Венецианское зеркало | страница 38
Не буду описывать дней моего первого года студенческого. Детище Шувалова, Меселино и Хераскова воспето гениальным пером Шевыревским, и не мне повторять его. Замечу только, что я уже полгода работал у профессора Баузе над изучением древностей славяно-русских, когда жизнь моя вступила в полосу достопамятных событий, повернувших ее в сторону от прошлого течения.
В мае 1805 года возвращался я из Коломенского с Константином Калайдовичем, рассеянно слушал его вдохновенные речи о Холопьем городке и значении камня тьмутараканского, а больше следил за пением жаворонков в прозрачном высоком весеннем небе. Вступив в город и расставшись со спутником своим, почувствовал я внезапно гнет над своей душой необычайный. Казалось, потерял я свободу духа и ясность душевную безвозвратно, и чья-то тяжелая рука опустилась на мой мозг, раздробляя костные покровы черепа. Целыми днями пролеживал я на диване, заставляя Феогноста снова и снова согревать мне пунш.
Весь былой интерес к древностям славяно-русским погас в душе моей, и за все лето не мог я ни разу посетить книголюба Ферапонтова, к которому ранее того хаживал нередко.
Проходя по московским улицам, посещая театры и кондитерские, я чувствовал в городе чье-то несомненное жуткое и значительное присутствие. Это ощущение то слабело, то усиливалось необычайно, вызывая холодный пот на моем лбу и дрожь в кистях рук, — мне казалось, что кто-то смотрит на меня и готовится взять меня за руку.
Чувство это, отравлявшее мне жизнь, нарастало с каждым днем, пока ночью 16 сентября не разразилось роковым образом, введя меня в круг событий чрезвычайных.
Была пятница.
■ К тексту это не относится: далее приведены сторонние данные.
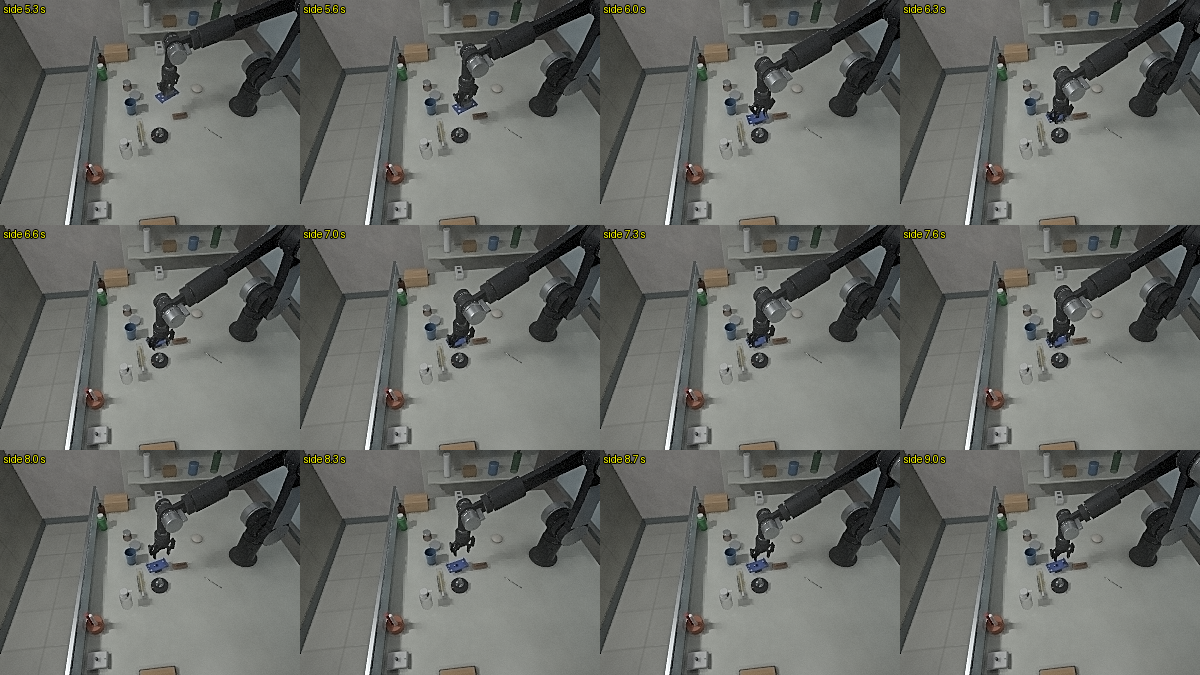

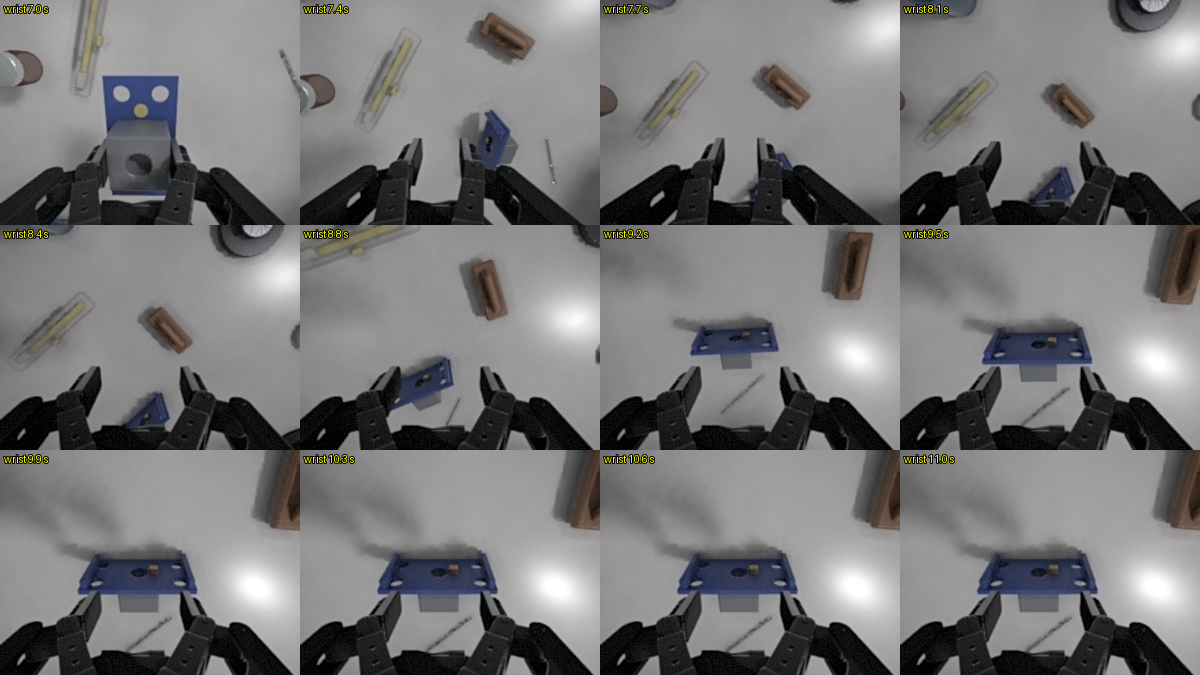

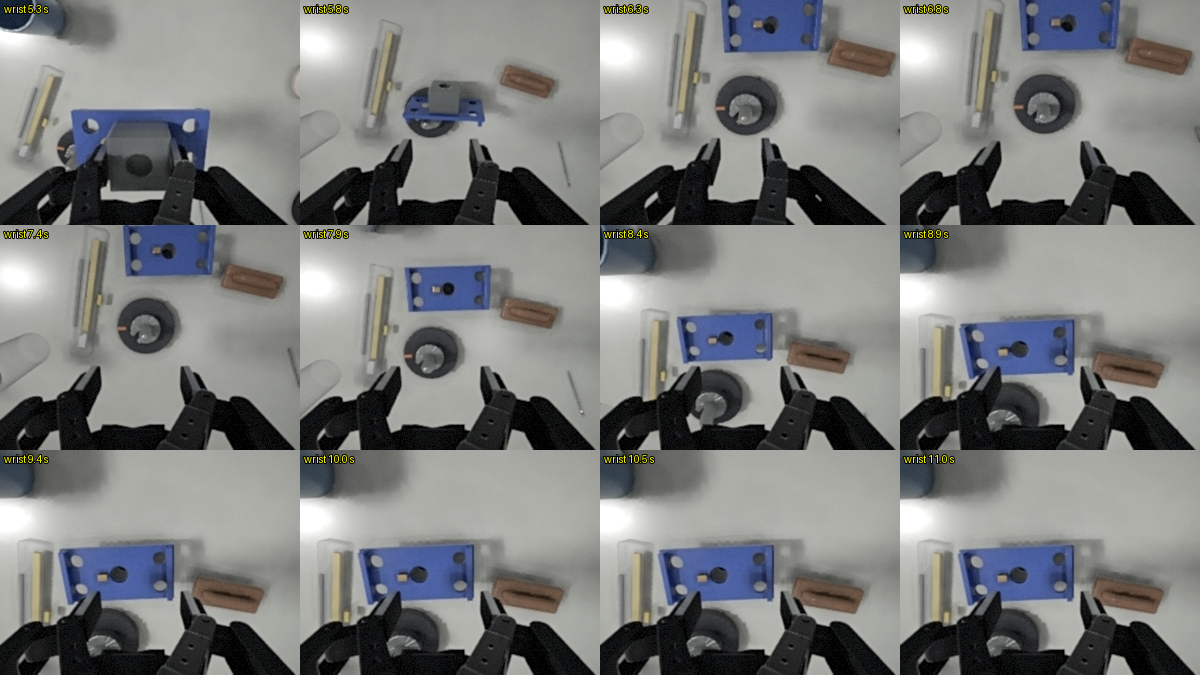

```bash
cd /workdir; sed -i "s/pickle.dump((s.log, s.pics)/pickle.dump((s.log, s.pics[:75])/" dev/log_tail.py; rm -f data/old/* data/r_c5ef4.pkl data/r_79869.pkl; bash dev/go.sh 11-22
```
Я засиделся до вечера у приятеля своего Трегубова, который, занавесив плотно окна и двери, показывал мне «Новую Киропедию» и говорил таинственно о заслугах московских мартинистов.
Возвращаясь, чувствовал я гнет нестерпимый, который обострился до тягости, когда проходил я мимо Медоксова театра.
Плошки освещали громаду театрального здания, и оно, казалось, таило в себе разгадку мучившей меня тайны. Через минуту шел я маскарадной ротондою, направляясь к зрительному залу.
Спектакль уже начался, когда я вошел в полумрак затихшего зрительного зала. Флигеровы лампионы освещали дрожавшие тени дворца Аль-Рашидова. Колосова, послушная рокоту струн, плыла, кружась в амарантовом плаще. Колосова-царица на сцене, и я готов был снова и снова кричать ей свое браво.
Однако и она, и все сказочное видение калифова дворца рассеялись в душе моей, когда я опустился в отведенное мне кресло второго ряда. В темноте затихшего зала почувствовал я отчетливо и томительно присутствие того значительного и властвующего, перед чем ниц склонялась душа моя многие месяцы. Вспомнилось мне неожиданно и ясно, как в детстве тетушка Арина показала мне в переплете оконной рамы букашку, запутавшуюся в паутине и стихшую в приближении паука.